GRE lining of steel tubular goods replaces the ID completely, and the lined-steel tube is inherently holiday-free. In addition, the durability of GRE composite yields a higher abrasion resistance to multiple wireline tool runs and coiled tubing intervention. The lined tubing is capable of providing trouble-free service in high-temperature, gas-saturated corrosive environments where thermoplastic linings and pipe coatings oftentimes fail.

GRE Description

GRE composite liners are manufactured using a filament-winding process in which continuous strands of fiberglass material are wetted with a proprietary resin compound prior to being wound about a spinning mandrel. The winding is repeated in a helical fashion over a series of repetitions until sufficient thickness has been achieved. The resulting tube is subsequently gelled and cured at high temperature over several hours. The tube is then finished to specification in a series of machining procedures prior to installation.

Quality measures integral to this process include rigorous control of temperature and curing times during the manufacture of the GRE tubes. Strict monitoring of the epoxy composition is critical, in addition to careful measurement of the product dimensions throughout the manufacturing process. Because the product is expected to perform in a variety of harsh environments, periodic testing of the finished product is fundamental to quality control. Representative samples of completed GRE tubes are measured on a periodic basis for other criteria, including:

  • Effectiveness of the curing process is calculated by measuring the glass transition temperature.
  • Resin content is verified by weight and percentage using carefully defined procedures.
  • Samples are cut and measured for uniform circumferential thickness.

When the GRE-lined tubing is installed by the end user, accommodations must be made to ensure protection of the coupling area from exposure to the corrosive fluid or gas. Historically, the most effective method has been to install an elastomeric compression ring into the coupled area, which, upon makeup of the connection, is compressed to fill in the J-dimension of the coupling.4 This completes the integrity of the protective surface inside the tubing string and eliminates contact of the carbon steel with the fluid or gas in transport. The design for this component has proven effective in this application for over 45 years and continues to perform well in every circumstance.

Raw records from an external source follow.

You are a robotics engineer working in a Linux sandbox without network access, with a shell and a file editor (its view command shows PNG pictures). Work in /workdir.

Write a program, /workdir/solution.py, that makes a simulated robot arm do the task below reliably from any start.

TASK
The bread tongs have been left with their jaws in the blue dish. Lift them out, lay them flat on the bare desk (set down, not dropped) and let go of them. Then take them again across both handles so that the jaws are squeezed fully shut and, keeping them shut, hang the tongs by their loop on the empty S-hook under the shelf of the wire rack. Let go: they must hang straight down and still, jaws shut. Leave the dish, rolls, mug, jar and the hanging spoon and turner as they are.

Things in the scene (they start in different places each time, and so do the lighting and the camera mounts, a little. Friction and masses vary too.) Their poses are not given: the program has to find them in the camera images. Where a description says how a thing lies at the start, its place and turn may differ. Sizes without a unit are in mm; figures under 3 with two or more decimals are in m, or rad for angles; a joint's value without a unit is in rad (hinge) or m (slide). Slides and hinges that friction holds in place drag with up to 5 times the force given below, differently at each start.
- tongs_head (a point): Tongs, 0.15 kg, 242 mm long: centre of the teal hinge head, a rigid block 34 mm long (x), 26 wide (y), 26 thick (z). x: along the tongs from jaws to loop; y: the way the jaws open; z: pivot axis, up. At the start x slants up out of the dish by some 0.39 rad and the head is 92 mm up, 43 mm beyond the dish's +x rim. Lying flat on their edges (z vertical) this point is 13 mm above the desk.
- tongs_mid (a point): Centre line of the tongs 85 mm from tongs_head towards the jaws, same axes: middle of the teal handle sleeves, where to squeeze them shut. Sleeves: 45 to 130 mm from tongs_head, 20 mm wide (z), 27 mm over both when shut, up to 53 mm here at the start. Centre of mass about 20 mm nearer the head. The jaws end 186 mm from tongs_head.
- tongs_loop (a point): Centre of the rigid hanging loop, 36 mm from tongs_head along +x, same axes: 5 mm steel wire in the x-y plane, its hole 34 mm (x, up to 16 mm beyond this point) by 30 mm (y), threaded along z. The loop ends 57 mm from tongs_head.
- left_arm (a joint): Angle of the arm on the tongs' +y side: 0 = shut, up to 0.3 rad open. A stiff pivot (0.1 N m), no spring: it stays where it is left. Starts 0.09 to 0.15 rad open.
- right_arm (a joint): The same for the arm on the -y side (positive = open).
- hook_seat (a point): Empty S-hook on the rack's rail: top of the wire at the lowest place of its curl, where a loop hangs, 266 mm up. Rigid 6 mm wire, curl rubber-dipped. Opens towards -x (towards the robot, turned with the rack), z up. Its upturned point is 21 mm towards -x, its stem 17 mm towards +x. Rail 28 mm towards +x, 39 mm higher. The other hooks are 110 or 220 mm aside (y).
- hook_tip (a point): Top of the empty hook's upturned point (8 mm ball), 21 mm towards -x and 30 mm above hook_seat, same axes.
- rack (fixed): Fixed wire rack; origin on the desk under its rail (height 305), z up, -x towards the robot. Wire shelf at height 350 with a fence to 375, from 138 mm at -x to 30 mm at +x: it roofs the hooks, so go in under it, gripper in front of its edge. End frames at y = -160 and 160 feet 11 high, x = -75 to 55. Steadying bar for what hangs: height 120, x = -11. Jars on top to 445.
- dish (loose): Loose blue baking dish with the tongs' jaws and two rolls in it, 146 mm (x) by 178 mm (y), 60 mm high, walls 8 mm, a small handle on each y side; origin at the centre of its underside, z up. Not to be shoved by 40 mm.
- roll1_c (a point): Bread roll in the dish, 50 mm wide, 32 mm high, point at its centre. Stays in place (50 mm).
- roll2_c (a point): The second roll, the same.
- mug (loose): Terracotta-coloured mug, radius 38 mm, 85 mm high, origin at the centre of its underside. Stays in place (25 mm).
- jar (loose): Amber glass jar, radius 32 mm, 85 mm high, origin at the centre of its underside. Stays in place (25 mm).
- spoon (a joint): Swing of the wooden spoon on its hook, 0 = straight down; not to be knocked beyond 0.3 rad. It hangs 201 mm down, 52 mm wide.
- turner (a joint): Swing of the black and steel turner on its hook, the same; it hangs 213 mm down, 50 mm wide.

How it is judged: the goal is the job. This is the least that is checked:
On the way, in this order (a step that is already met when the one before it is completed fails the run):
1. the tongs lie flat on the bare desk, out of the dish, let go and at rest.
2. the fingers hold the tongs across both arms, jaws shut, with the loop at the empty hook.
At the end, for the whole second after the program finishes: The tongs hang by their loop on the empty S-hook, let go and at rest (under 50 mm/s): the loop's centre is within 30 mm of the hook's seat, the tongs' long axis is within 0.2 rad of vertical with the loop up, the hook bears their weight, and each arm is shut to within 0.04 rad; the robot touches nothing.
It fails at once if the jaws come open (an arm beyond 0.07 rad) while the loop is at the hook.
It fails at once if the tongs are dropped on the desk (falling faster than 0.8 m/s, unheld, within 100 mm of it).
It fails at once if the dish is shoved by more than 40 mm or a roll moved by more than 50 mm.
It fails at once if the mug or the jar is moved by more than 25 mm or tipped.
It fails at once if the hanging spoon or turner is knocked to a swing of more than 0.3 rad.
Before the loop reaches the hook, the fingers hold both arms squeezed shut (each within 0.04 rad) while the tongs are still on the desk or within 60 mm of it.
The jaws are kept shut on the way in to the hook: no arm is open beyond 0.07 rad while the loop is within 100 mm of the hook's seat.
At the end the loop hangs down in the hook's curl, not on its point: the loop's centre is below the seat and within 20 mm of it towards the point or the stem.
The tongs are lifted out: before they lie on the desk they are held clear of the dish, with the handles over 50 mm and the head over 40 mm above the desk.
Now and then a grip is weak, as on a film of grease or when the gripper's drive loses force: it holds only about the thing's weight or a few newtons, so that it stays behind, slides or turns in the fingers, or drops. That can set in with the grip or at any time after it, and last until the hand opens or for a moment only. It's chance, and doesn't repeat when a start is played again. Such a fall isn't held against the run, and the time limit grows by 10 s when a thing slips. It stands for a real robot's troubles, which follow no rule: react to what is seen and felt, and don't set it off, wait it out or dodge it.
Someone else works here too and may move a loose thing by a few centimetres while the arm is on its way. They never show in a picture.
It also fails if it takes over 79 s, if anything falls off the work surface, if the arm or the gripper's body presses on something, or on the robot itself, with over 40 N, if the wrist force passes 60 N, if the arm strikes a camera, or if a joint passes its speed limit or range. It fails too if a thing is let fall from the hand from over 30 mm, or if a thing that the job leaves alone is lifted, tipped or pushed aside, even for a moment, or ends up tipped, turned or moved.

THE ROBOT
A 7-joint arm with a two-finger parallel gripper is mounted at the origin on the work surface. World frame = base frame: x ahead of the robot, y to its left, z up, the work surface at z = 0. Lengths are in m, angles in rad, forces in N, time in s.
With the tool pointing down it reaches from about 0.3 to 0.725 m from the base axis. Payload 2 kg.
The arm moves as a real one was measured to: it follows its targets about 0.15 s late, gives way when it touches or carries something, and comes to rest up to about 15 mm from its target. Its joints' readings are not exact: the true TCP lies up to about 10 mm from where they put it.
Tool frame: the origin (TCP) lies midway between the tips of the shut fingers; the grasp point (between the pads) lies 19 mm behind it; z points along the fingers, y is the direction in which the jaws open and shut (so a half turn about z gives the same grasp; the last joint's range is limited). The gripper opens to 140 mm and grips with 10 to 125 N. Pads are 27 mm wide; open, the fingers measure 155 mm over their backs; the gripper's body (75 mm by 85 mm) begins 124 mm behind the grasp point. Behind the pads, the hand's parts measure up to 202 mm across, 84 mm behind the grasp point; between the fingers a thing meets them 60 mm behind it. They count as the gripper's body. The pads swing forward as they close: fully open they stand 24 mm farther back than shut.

Need For Corrosion Protection

Many oilfield processes are detrimentally affected by corrosion. Within the scope of this presentation, four distinct applications involving the use of oilfield tubular products are examined:

  • Injection of produced water into reservoir rock to provide enhanced recovery of hydrocarbons often subjects the completion string to harsh corrosive environments. Waterflood operations and tertiary recovery involving CO2 alternating with water (WAG injection) provide perhaps the most detrimental of all downhole environments.
  • Disposal well tubulars are commonly adversely impacted by downhole corrosion, especially where corrosive gases (acid gas injection) are combined with produced fluids.
  • Sour gas and gas-lifted production are highly detrimental to carbon steel tubular goods.
  • Finally, injection and transportation lines constructed on the surface are often placed in corrosive service where it is especially important to address safety and environmental issues.

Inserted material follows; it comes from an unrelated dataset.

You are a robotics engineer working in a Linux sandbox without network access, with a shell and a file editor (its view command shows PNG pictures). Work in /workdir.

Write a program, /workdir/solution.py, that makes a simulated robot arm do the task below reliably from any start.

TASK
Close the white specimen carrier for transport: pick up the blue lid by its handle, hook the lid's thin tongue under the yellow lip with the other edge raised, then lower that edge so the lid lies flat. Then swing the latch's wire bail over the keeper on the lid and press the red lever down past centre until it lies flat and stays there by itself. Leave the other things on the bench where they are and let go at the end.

Corrosive environments in enhanced recovery projects. Not surprisingly, most downhole tubular corrosion is associated with the exposure of downhole steel to low-pH environments, encouraged by the combination of groundwater with a variety of acid-forming elements. Typically, carbon steel injection tubing utilized in secondary or tertiary recovery is a candidate for treatment to either prevent the corrosive solutions from forming or to construct a barrier against the resulting corrosive fluids. Groundwater from fresh water sources, as well as high-saline sources, can lead to the formation of acids and solvents by combining with H2S and CO2 from either downhole sources, injected fluids or a combination of both.

Large-scale users of GRE-lined tubular goods generally are involved in waterflood and CO2-flood enhanced recovery. Injection wells and, in some cases, production wells in these fields are excellent examples of highly corrosive environments. Most commonly, untreated produced water is used as the source for injection to maintain reservoir pressure. This fluid is quite often high in salt content and has large quantities of dissolved solids. The reaction of carbon steel to high-saline environments is well documented, and it is not hard to imagine the effect of exposure to these fluids alone. However, there are additional elements present in produced fluids that can contribute to the deterioration of steel tubing. As the waterflood matures, corrosive gases typically are introduced into the injection fluid, increasing the likelihood for downhole damage.

Injection of CO2 has created perhaps the most severe of all corrosive environments. The procedure used in maturing CO2 floods is to alternate produced water with CO2 injection (WAG), combining all the necessary ingredients to form carbonic acid. The formation of this acid in constant exposure to downhole tubing will quickly render the injection project unmanageable, since carbonic acid is highly reactive with carbon steel. Well service costs and HSE issues will manifest themselves over a very short period of time and operating costs will quickly rise.

Another benefit of GRE composites presents itself in CO2 injection at the molecular level. The size of the CO2 molecule is very small and has the ability to penetrate most thermoplastic materials previously used exclusively as tubular lining products. Polyvinyl chloride and polyethylene are two commonly utilized materials that are easily penetrated by CO2. Once the gas has penetrated the plastic, the danger of lining collapse becomes imminent upon rapid depressurization of the tubing string. Ultimately, the exposure of the gas with the steel will result in a corrosive situation, and the costs associated with lining the tubing will not contribute to the life of the project.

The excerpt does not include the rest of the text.